After she returned to university to complete her masters degree in international law, Mahbooba recalls the “heartbreaking” day she was en route to university to defend her dissertation research for her masters, when she received an alarming phone call.
“I thought that was the end of life, because it took us nearly two decades to work very hard, to study, to face all the challenges, to cross all the barriers, and to be the person that we wanted to be.
“We worked a lot for our goals. The dreams that I had since my childhood, the dream of becoming a lawyer in the future, all just wiped out in a blink of an eye.”
That day marked one of the toughest moments for the family. Making the decision to once again flee their home country, Mahbooba was forced to leave behind their family home, taking just one backpack as a memory of the life she was again having to abandon.

“In the period of 20 years, we worked tirelessly, to build a beautiful house for ourselves and from that huge house I took only one backpack.”
With Irish visas secured, the family went into hiding for a week before making the risky journey to the airport, heightened by the sense of chaos in the country. Mahbooba said:
Amid the severe overcrowding and sheer panic in the airport, the family were among hundreds of hopefuls that successfully secured a spot on a plane headed out of the country, all huddled together to fit as many people in as they could.
The family travelled to Doha and Germany before landing in Ireland, where they were housed in a direct provision centre in Mosney, Co Meath, for three months.

They were then offered a community house in Waterford, where they reside today.
Mahbooba is currently enrolled in University College Cork (UCC) for her second masters degree in law, while working as a legal secretary in Cork City law firm RDJ.
“I’m immensely grateful that we are able to live a peaceful life and my son is growing up in a peaceful country,” she said.
“He’s able to get a good quality education in Ireland.

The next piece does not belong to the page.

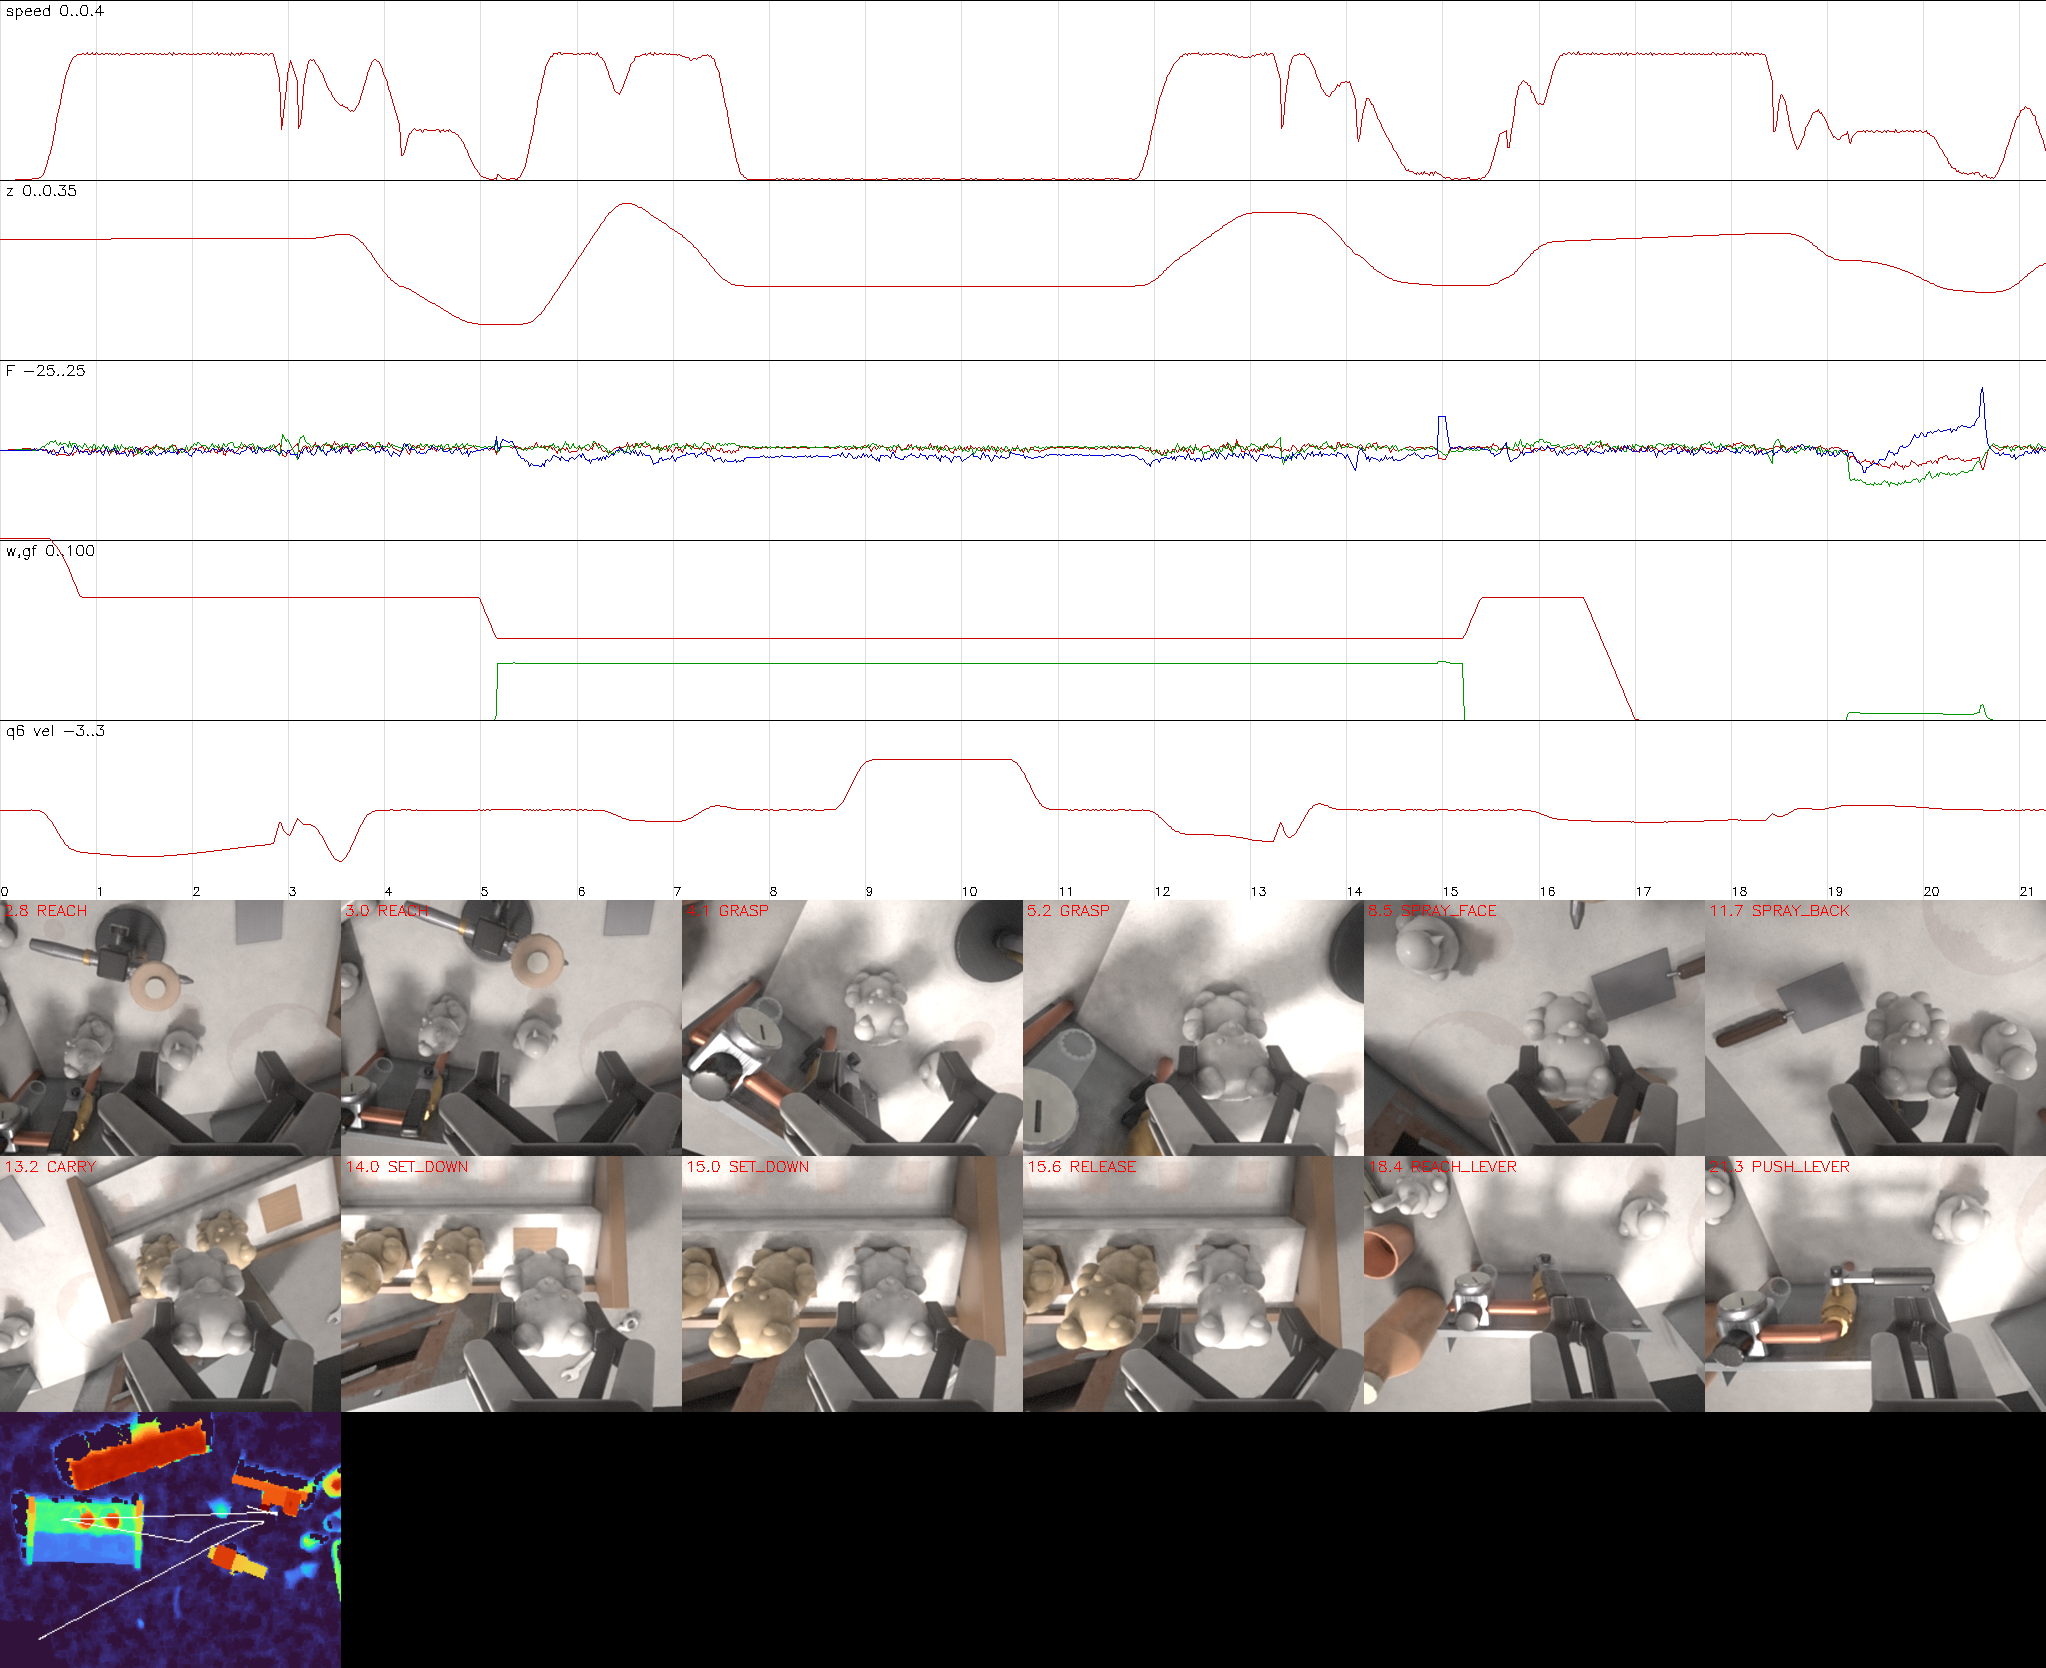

I’m able to work here, to have the freedom of choice, I’m able to travel without any male chaperone, and I’m able to wear the clothes that I like to.
“At the same time, I’m very, very sad about women in Afghanistan who are deprived of all these basic rights.”
This compassion and understanding for her country’s history led Mahbooba to discover the United Against Gender Apartheid campaign, which has been launched globally by a group of Afghan and Iranian women’s rights activists.

The group of like-minded individuals aim to raise awareness and push for the term “gender apartheid” to be incorporated in Article 2 of the draft Crimes Against Humanity Convention.
As of April 2024, 10 UN member states have expressed openness to exploring the codification of the crime of gender apartheid in the treaty.
Although Ireland has spoken in favour of this decision, as of now it has yet to directly support the inclusion of gender apartheid as a crime against humanity.
“Women’s rights activists and United Nations experts believe that the way the Taliban are treating women is more than just the discrimination against women,” Mahbooba added. “It is the dehumanisation of women.”
She hopes that the term is either included in the convention or criminalised in order to “hold the Taliban accountable” for the persistent mistreatment of women.
“It’s not only an issue for Afghan women or Iranian women, but it can also happen everywhere,” Mahbooba told the Irish Examiner.
“We urge the Irish Government not to forget the women of Afghanistan.”